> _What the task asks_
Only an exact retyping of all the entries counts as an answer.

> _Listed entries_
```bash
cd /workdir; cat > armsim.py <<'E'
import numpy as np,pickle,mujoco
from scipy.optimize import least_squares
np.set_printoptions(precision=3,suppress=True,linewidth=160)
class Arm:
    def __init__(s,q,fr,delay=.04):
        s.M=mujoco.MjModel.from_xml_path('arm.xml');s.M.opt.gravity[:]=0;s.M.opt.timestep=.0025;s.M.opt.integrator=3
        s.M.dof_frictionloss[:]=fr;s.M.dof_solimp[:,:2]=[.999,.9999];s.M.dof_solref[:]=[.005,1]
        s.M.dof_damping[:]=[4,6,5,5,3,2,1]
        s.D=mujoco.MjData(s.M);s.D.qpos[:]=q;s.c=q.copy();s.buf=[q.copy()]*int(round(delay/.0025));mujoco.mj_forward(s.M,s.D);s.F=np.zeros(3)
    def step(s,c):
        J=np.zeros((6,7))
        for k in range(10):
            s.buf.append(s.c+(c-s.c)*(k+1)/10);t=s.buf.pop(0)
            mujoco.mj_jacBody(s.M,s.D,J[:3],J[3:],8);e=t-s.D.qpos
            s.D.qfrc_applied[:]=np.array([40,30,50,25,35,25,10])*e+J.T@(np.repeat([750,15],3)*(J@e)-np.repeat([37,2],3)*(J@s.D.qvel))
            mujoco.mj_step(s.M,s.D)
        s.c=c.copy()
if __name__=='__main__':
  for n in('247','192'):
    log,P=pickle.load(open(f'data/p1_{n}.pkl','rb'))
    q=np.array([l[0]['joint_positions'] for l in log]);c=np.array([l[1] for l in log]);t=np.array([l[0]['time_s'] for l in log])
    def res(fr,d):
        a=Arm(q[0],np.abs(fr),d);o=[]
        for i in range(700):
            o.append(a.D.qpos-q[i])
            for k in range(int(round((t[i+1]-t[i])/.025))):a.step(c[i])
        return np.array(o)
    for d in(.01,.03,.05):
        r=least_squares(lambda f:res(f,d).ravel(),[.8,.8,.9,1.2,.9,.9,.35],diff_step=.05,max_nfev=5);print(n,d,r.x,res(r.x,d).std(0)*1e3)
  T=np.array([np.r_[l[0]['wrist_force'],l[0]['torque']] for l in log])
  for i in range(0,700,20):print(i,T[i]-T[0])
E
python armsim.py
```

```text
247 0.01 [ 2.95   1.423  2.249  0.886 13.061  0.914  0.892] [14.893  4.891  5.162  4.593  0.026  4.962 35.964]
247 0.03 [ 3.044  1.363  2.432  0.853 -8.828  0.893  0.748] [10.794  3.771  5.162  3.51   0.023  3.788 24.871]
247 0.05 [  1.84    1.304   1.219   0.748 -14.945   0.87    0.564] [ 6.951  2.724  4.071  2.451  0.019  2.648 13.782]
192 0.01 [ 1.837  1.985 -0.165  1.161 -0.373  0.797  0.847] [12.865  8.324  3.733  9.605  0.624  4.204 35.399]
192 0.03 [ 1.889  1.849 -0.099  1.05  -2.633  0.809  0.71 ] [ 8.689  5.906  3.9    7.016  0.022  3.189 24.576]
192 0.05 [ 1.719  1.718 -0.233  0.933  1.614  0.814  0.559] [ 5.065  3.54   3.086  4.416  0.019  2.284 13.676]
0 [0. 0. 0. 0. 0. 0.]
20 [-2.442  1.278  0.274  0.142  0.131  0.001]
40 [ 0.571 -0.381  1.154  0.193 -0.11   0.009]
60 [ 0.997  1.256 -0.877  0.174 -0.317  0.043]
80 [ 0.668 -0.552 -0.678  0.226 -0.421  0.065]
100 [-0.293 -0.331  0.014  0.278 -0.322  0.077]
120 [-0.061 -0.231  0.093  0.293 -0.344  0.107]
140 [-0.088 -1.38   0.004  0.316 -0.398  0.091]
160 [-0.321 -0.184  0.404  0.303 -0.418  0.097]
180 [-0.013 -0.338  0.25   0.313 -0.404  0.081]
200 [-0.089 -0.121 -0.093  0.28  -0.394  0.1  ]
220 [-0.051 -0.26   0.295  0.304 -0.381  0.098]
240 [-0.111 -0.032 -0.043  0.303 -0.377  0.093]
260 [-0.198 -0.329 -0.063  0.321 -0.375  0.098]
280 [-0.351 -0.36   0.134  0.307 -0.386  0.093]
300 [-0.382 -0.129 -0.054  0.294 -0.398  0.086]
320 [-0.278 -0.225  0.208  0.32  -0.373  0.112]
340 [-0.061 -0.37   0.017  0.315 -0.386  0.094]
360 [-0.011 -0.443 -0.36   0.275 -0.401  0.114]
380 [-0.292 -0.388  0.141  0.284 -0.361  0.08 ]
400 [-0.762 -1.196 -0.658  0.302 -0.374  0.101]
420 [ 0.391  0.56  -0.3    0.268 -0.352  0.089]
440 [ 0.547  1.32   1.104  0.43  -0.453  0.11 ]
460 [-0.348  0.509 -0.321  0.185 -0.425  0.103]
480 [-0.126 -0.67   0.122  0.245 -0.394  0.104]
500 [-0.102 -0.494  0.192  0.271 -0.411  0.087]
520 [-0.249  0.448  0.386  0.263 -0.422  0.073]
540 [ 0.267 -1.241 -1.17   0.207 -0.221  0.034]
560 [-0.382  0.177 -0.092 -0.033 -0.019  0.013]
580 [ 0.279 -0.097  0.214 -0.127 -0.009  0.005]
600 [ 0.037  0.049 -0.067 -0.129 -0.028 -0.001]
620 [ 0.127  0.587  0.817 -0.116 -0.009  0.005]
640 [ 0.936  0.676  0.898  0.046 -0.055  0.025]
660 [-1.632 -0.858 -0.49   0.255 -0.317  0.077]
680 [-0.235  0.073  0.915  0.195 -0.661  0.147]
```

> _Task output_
```bash
cd /workdir; cat > armsim.py <<'E'
import numpy as np,pickle,mujoco
from scipy.optimize import least_squares
np.set_printoptions(precision=3,suppress=True,linewidth=160)
class Arm:
    def __init__(s,q,fr,delay=.04):
        s.M=mujoco.MjModel.from_xml_path('arm.xml');s.M.opt.gravity[:]=0;s.M.opt.timestep=.0025;s.M.opt.integrator=3
        s.M.dof_frictionloss[:]=fr;s.M.dof_solimp[:,:2]=[.999,.9999];s.M.dof_solref[:]=[.005,1]
        s.M.dof_damping[:]=[4,6,5,5,3,2,1]
        s.D=mujoco.MjData(s.M);s.D.qpos[:]=q;s.c=q.copy();s.buf=[q.copy()]*int(round(delay/.0025));mujoco.mj_forward(s.M,s.D);s.F=np.zeros(3)
    def step(s,c):
        J=np.zeros((6,7))
        for k in range(10):
            s.buf.append(s.c+(c-s.c)*(k+1)/10);t=s.buf.pop(0)
            mujoco.mj_jacBody(s.M,s.D,J[:3],J[3:],8);e=t-s.D.qpos
            s.D.qfrc_applied[:]=np.array([40,30,50,25,35,25,10])*e+J.T@(np.repeat([750,15],3)*(J@e)-np.repeat([37,2],3)*(J@s.D.qvel))
            mujoco.mj_step(s.M,s.D)
        s.c=c.copy()
if __name__=='__main__':
  for n in('247','192'):
    log,P=pickle.load(open(f'data/p1_{n}.pkl','rb'))
    q=np.array([l[0]['joint_positions'] for l in log]);c=np.array([l[1] for l in log]);t=np.array([l[0]['time_s'] for l in log])
    def res(fr,d):
        a=Arm(q[0],np.abs(fr),d);o=[]
        for i in range(700):
            o.append(a.D.qpos-q[i])
            for k in range(int(round((t[i+1]-t[i])/.025))):a.step(c[i])
        return np.array(o)
    for d in(.01,.03,.05):
        r=least_squares(lambda f:res(f,d).ravel(),[.8,.8,.9,1.2,.9,.9,.35],diff_step=.05,max_nfev=5);print(n,d,r.x,res(r.x,d).std(0)*1e3)
  T=np.array([np.r_[l[0]['wrist_force'],l[0]['torque']] for l in log])
  for i in range(0,700,20):print(i,T[i]-T[0])
E
python armsim.py
```

```text
247 0.01 [ 2.95   1.423  2.249  0.886 13.061  0.914  0.892] [14.893  4.891  5.162  4.593  0.026  4.962 35.964]
247 0.03 [ 3.044  1.363  2.432  0.853 -8.828  0.893  0.748] [10.794  3.771  5.162  3.51   0.023  3.788 24.871]
247 0.05 [  1.84    1.304   1.219   0.748 -14.945   0.87    0.564] [ 6.951  2.724  4.071  2.451  0.019  2.648 13.782]
192 0.01 [ 1.837  1.985 -0.165  1.161 -0.373  0.797  0.847] [12.865  8.324  3.733  9.605  0.624  4.204 35.399]
192 0.03 [ 1.889  1.849 -0.099  1.05  -2.633  0.809  0.71 ] [ 8.689  5.906  3.9    7.016  0.022  3.189 24.576]
192 0.05 [ 1.719  1.718 -0.233  0.933  1.614  0.814  0.559] [ 5.065  3.54   3.086  4.416  0.019  2.284 13.676]
0 [0. 0. 0. 0. 0. 0.]
20 [-2.442  1.278  0.274  0.142  0.131  0.001]
40 [ 0.571 -0.381  1.154  0.193 -0.11   0.009]
60 [ 0.997  1.256 -0.877  0.174 -0.317  0.043]
80 [ 0.668 -0.552 -0.678  0.226 -0.421  0.065]
100 [-0.293 -0.331  0.014  0.278 -0.322  0.077]
120 [-0.061 -0.231  0.093  0.293 -0.344  0.107]
140 [-0.088 -1.38   0.004  0.316 -0.398  0.091]
160 [-0.321 -0.184  0.404  0.303 -0.418  0.097]
180 [-0.013 -0.338  0.25   0.313 -0.404  0.081]
200 [-0.089 -0.121 -0.093  0.28  -0.394  0.1  ]
220 [-0.051 -0.26   0.295  0.304 -0.381  0.098]
240 [-0.111 -0.032 -0.043  0.303 -0.377  0.093]
260 [-0.198 -0.329 -0.063  0.321 -0.375  0.098]
280 [-0.351 -0.36   0.134  0.307 -0.386  0.093]
300 [-0.382 -0.129 -0.054  0.294 -0.398  0.086]
320 [-0.278 -0.225  0.208  0.32  -0.373  0.112]
340 [-0.061 -0.37   0.017  0.315 -0.386  0.094]
360 [-0.011 -0.443 -0.36   0.275 -0.401  0.114]
380 [-0.292 -0.388  0.141  0.284 -0.361  0.08 ]
400 [-0.762 -1.196 -0.658  0.302 -0.374  0.101]
420 [ 0.391  0.56  -0.3    0.268 -0.352  0.089]
440 [ 0.547  1.32   1.104  0.43  -0.453  0.11 ]
460 [-0.348  0.509 -0.321  0.185 -0.425  0.103]
480 [-0.126 -0.67   0.122  0.245 -0.394  0.104]
500 [-0.102 -0.494  0.192  0.271 -0.411  0.087]
520 [-0.249  0.448  0.386  0.263 -0.422  0.073]
540 [ 0.267 -1.241 -1.17   0.207 -0.221  0.034]
560 [-0.382  0.177 -0.092 -0.033 -0.019  0.013]
580 [ 0.279 -0.097  0.214 -0.127 -0.009  0.005]
600 [ 0.037  0.049 -0.067 -0.129 -0.028 -0.001]
620 [ 0.127  0.587  0.817 -0.116 -0.009  0.005]
640 [ 0.936  0.676  0.898  0.046 -0.055  0.025]
660 [-1.632 -0.858 -0.49   0.255 -0.317  0.077]
680 [-0.235  0.073  0.915  0.195 -0.661  0.147]
```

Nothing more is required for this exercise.